By the time we return from our western bird adventure, the resplendent dahlias we first put in starter pots last April (http://naturalistsnote.wordpress.com/2010/04/13/planting-and-painting-dahlias-and-other-april-adventures/) will be gone. We'll have to dig up the tubers and store them in the basement for the winter. I've been reading a little about the genetic complexity of dahlias—they have eight sets of chromosomes instead of two, as most flowers do, which helps explain why there are so many varieties that look so different from each other.

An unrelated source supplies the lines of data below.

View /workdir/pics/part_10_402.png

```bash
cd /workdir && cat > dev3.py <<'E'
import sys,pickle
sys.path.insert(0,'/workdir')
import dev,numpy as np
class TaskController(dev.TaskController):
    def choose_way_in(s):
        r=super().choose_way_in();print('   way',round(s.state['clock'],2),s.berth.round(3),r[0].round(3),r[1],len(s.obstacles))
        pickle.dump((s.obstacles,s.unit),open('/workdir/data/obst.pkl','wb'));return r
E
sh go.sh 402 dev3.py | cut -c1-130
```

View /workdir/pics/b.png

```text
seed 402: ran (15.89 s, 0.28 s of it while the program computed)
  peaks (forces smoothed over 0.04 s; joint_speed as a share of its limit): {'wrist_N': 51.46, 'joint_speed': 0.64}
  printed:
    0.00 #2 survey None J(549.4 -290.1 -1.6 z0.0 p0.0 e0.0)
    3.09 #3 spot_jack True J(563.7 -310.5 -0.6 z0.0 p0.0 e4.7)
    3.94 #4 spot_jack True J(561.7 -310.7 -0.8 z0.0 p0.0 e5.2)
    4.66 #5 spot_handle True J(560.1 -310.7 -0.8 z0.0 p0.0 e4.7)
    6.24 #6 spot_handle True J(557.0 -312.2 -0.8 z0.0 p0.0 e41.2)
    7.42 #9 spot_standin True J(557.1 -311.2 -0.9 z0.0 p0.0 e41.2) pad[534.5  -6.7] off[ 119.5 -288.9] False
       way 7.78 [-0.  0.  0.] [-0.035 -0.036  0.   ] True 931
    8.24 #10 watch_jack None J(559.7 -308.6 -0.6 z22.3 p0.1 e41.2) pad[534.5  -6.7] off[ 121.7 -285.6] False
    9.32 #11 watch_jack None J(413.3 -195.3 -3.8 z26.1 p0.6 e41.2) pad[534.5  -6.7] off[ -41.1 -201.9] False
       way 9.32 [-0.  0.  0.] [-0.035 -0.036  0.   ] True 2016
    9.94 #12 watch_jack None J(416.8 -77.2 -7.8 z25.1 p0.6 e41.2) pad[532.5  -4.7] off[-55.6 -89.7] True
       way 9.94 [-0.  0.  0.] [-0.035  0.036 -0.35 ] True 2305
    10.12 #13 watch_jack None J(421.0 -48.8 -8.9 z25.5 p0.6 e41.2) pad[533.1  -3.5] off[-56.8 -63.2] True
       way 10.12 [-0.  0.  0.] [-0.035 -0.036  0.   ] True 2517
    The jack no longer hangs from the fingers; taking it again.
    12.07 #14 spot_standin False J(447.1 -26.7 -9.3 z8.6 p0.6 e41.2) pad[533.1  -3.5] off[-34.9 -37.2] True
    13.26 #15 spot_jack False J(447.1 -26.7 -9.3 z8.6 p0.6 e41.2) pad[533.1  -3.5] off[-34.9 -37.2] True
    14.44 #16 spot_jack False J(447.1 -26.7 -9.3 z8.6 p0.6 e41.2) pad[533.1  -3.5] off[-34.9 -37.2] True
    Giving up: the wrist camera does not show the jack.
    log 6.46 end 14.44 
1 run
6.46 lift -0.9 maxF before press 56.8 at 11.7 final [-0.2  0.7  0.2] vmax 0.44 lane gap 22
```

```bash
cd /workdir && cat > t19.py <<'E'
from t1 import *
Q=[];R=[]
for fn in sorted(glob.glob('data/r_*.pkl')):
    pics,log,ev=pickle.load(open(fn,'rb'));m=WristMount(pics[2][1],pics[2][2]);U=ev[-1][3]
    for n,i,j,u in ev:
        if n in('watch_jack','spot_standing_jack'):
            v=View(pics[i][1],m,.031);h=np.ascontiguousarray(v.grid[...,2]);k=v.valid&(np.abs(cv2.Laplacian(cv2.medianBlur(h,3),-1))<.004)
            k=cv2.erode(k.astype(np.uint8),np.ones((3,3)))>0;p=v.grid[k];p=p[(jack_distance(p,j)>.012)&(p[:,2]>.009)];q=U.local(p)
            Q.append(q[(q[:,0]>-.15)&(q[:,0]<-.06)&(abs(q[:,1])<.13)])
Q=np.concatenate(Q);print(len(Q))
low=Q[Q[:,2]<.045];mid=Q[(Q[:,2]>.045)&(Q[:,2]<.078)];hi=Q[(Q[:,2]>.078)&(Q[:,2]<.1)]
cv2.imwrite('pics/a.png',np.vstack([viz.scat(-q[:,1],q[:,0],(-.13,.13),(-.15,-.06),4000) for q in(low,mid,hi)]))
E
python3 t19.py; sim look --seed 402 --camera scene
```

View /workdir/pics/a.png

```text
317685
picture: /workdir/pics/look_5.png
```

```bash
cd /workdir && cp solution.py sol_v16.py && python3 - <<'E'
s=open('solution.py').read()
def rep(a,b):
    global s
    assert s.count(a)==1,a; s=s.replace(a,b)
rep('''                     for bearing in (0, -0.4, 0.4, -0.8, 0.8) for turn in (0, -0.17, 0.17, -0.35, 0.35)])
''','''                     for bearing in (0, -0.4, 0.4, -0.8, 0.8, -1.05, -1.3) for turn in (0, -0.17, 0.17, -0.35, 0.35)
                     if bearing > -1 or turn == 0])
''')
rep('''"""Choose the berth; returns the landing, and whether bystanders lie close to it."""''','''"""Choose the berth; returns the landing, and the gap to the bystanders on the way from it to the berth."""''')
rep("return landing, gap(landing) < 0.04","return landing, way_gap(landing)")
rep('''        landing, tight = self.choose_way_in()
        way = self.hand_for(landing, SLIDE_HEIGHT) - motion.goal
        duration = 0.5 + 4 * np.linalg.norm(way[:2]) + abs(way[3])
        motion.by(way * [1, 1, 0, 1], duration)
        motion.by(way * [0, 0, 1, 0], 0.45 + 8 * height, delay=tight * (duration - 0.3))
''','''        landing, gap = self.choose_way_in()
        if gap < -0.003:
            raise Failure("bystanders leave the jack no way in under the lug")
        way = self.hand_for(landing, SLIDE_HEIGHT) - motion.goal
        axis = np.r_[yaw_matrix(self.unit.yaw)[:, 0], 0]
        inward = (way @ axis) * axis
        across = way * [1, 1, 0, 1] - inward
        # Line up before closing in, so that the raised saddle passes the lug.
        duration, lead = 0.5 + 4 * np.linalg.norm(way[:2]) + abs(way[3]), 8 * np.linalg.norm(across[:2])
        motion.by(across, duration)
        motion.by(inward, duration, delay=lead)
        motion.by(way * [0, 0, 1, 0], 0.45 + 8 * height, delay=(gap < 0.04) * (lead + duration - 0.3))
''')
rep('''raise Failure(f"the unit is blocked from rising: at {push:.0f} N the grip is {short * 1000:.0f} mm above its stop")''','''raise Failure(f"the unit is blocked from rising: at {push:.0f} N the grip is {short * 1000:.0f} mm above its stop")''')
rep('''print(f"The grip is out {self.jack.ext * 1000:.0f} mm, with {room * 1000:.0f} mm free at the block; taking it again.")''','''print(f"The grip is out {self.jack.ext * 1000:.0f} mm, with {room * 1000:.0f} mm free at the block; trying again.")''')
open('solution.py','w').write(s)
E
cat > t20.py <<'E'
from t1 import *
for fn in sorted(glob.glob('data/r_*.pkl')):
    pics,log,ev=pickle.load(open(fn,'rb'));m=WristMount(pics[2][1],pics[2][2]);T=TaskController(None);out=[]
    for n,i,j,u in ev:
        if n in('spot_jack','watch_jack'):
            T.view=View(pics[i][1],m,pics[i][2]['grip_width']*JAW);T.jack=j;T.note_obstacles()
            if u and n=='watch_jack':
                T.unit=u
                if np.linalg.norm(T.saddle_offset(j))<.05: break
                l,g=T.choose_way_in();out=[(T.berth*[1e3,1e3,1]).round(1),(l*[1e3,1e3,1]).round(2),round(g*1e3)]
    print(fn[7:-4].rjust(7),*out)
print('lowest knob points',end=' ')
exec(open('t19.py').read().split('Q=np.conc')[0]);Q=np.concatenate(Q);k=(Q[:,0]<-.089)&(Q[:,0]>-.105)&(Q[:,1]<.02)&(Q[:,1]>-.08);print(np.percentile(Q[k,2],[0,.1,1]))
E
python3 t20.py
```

Our garden has dahlias that look as alien to each other as a dachshund and a St. Bernard—which of course are also related (and in fact get along with each other better than many humans do). Dahlias were first cultivated by the Aztecs, then discovered by Spanish explorers, who brought them back home. At first the tubers were thought of primarily as food (they are edible), but the flowers turned out be considerably more enjoyable. Dahlias are still Mexico's national flower.
A beneficial quality of dahlias and other flowers that blossom well into fall is that they provide nectar for pollinators after other flowers have signed off for the year. If you live in frost country, enjoy the days that are left before we say goodbye for 2010 to the bees, the butterflies and the blossoms.